A pandemia expôs as várias dimensões da “crise de cuidados” que vivemos. A provisão de cuidados sociais continua a assentar, em grande medida, nas famílias e, dentro destas, a sobrecarregar as mulheres no cuidado de crianças, idosos e pessoas dependentes.

Portugal é um dos países mais envelhecidos do mundo. No ano de 2020, 23% da sua população tinha mais de 65 anos de idade, o que torna mais urgente a adoção de políticas públicas eficazes a enfrentar o combate ao isolamento e solidão, bem como a diminuir a taxa de risco de pobreza deste grupo geracional, sendo que as mulheres se encontram entre as mais atingidas por este flagelo.

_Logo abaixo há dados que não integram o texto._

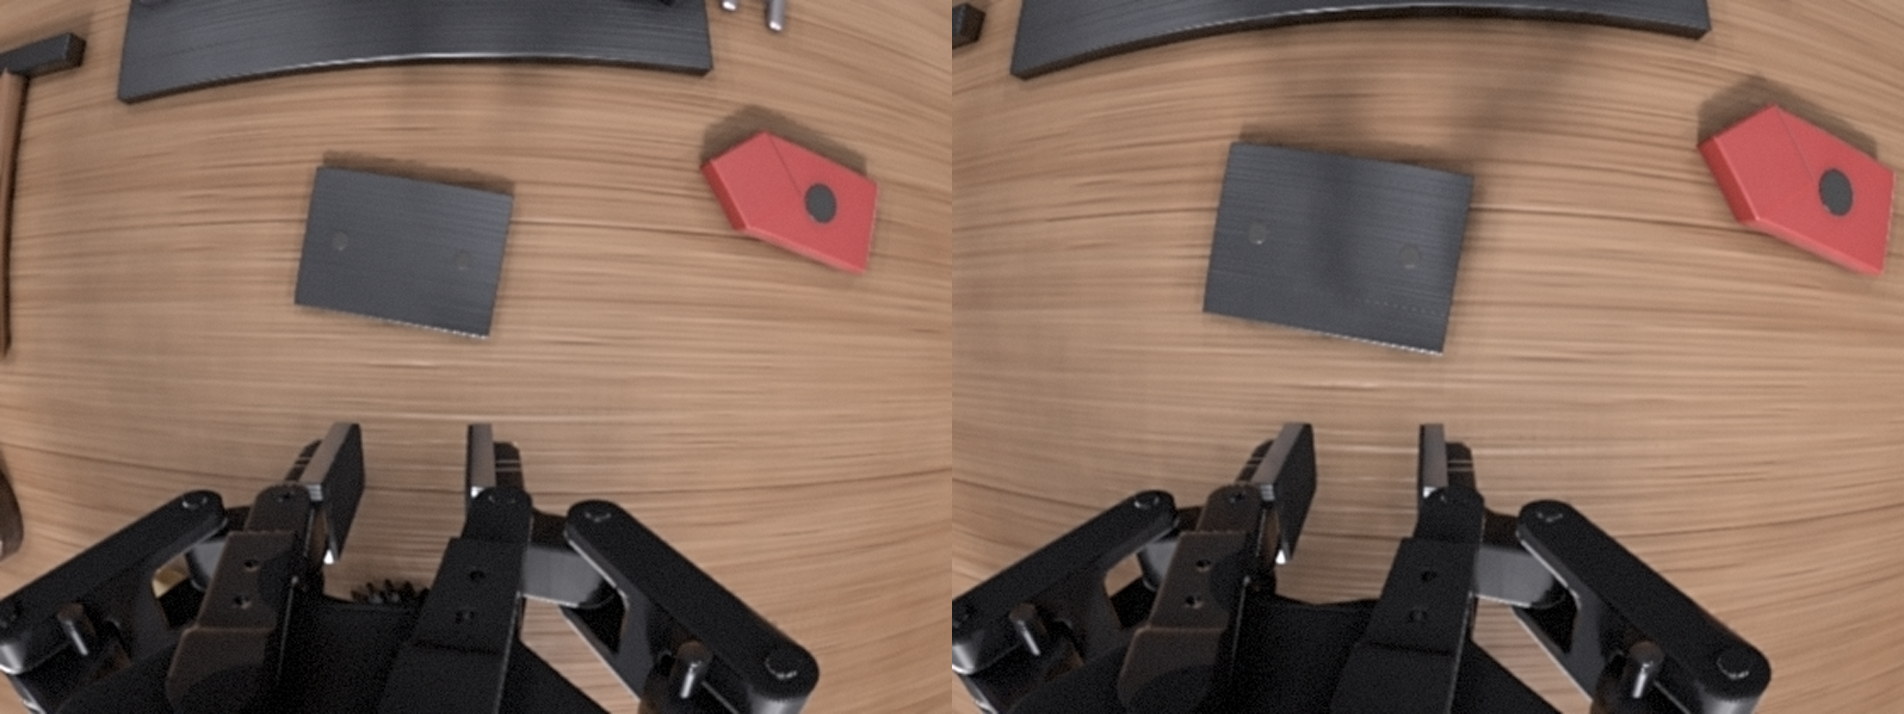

O nosso país tem, além disso, uma escassa taxa de cuidados formais: menos de 13% dos idosos têm acesso a apoio de profissionais, seja apoio domiciliário, seja apoio institucional (centros de dia e lares). A rede de cuidados continuados não tem mais de 15 mil vagas, num país em que as necessidades ultrapassam muito a oferta. A despesa pública em cuidados de longa duração é irrisória: 0,4% do PIB, quando em países do norte da Europa, por exemplo, é dez vezes mais. 37% dos mais de 100 mil lugares em creche não têm comparticipação pública. Por outro lado, a escassez de cuidados formais não é sequer compensada com o reconhecimento do cuidado informal e com transferências sociais para as famílias: o estatuto do cuidador informal tem vindo a ser boicotado pelo Governo e não abrange mais do que 900 pessoas em todo o país, as prestações por dependência oscilam entre os 105 e os 190 euros mensais.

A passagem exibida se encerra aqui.